Beyond the this and the that !!

there is this lil world that lies waaaaaaaaaaaaay beyond breathes waaaaaaaaaaayyyy beyond the this and the thats of the ordinary world living breathing around you...

its this lil world inside of you thats all Him...

its the world you come home to every day.......

wait for it and it happens everyday that you come home to !!

like before actually walking into that lil world of yours there is this weird empty hollow pain like feel that you feel inside your stomach..... so much so it aches, real bad !!

but all this is until you actually finally manage to get some shut eye....

like always never really know when you fall asleep but its that world that you finally land in.... knowing just knowing this is where youll find him, again !!

like always, every nite, almost, pretty much every nite !!

its here that you find him its here that he stays wants you to stay misses you kisses you holds you talks to you in words you dont really remember most of the times, but like the place you always come home to and waiiiiiiit for it to land you in.....

just so you could be with him, this time for as long as YOU wish to !!!!!!!!

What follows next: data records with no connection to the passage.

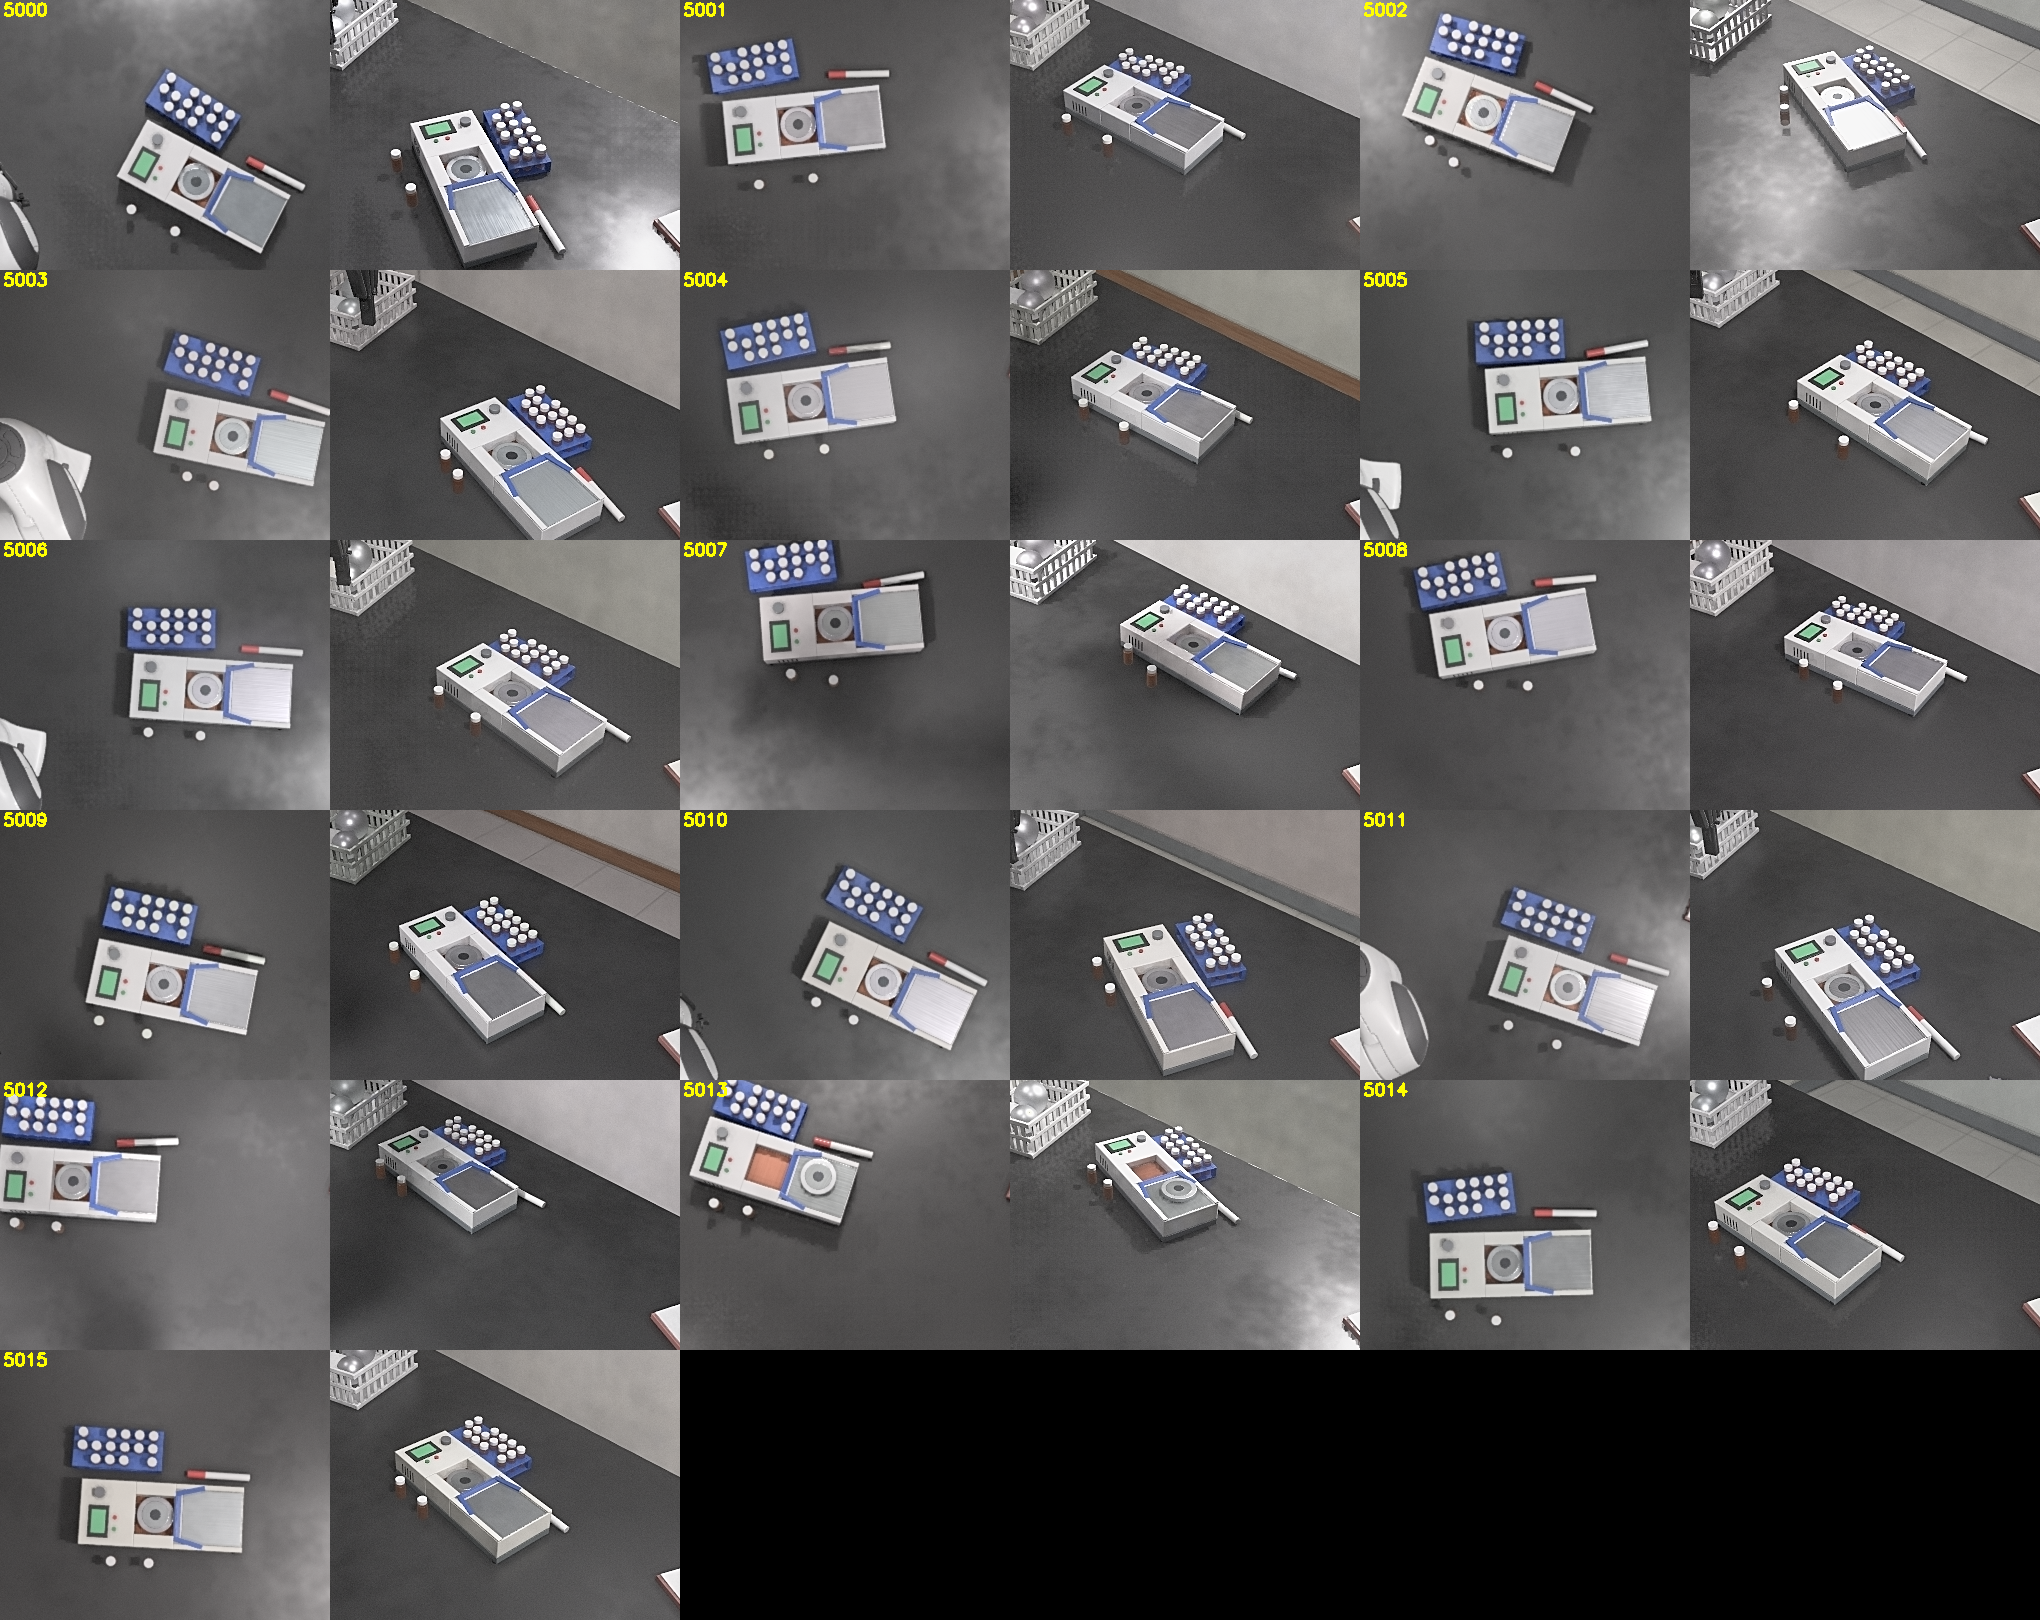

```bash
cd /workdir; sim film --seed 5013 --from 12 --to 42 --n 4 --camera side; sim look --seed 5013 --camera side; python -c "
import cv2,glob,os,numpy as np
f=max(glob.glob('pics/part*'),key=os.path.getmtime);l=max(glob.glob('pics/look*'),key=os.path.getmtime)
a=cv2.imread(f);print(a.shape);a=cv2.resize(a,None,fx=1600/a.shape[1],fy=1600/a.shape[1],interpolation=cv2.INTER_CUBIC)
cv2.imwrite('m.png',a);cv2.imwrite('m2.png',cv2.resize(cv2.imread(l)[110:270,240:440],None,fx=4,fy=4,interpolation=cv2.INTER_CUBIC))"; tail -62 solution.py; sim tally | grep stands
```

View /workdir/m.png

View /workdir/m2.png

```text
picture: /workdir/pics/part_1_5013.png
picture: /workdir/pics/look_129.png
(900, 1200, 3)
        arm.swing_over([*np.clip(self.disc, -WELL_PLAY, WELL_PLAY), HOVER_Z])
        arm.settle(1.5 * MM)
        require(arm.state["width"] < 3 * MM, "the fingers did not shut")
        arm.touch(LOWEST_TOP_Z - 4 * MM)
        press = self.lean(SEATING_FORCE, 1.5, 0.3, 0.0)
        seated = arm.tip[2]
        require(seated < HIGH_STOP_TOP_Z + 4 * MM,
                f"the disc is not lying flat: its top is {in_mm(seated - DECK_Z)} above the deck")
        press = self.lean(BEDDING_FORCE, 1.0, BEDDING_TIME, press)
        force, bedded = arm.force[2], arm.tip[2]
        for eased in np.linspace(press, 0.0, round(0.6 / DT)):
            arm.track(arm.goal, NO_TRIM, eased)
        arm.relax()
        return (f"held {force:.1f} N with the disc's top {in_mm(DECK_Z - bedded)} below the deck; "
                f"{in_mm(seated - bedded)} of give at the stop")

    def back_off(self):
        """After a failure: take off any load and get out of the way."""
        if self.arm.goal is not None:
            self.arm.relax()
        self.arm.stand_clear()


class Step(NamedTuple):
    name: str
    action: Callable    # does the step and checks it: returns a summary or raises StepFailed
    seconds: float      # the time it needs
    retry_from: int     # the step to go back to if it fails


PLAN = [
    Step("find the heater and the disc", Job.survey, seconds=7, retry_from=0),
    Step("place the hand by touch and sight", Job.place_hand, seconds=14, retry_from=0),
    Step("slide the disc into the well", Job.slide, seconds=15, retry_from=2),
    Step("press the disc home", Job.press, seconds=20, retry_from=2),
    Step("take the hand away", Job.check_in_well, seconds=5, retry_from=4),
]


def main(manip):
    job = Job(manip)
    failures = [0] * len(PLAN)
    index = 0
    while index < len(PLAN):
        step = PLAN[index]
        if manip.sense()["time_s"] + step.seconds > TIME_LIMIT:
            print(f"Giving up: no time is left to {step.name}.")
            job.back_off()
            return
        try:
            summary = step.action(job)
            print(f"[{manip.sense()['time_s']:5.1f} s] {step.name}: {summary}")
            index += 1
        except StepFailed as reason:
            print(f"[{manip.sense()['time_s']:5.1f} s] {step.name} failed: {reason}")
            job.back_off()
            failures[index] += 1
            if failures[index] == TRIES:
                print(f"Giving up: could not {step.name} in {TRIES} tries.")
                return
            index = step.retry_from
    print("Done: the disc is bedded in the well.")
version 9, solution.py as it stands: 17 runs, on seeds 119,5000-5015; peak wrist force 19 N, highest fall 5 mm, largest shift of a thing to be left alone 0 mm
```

like its completely upto you again smthing completely different and exactly opposite to the reality of it..... like its all upto you for as long as you can hold yourself and not make any of those sudden movements no matter how deliciously delicious he looks or no matter how close you feel his presence his touch his voice his daaaaadi no matter what to just hold yoruself away from making those sudden movements that again make him disappear.....

this one lil world that you come home to, waaaaaaaaaay beyond the this and the thats.....

says who, you gotta live a life just like how everybody thinks to be lived like.....

this him that you have now that you come home to pretty much completes makes up fro the hollowness that runs through the day, the only bad it dosnt really stay after the waking up...

thats when these lilst of moments that your day is filled with, sort of in a way makes up for it !!

beautiful, very, if you think of it now...

a place where he is still, just as he was..... or maybe loves you more now wants you to stay makes you wanna stay holds you to stay talks to you to stay !!

Thursday, 14 November 2019

That one presence...

even be it with just the sound, is when you know how much and how lil too of his presence means to you !!!!!

in the middle of nowhere at work today that late and yet that very sec that feeeeeeeeeeel of his presence the sec you hear the track......

like you almost felt his touch like that same almost same well, beauty of his presence....

what who how it was for, donno all that you know and wanna stick with is how and what it still is making you feel like now listening to it on loop ever since.....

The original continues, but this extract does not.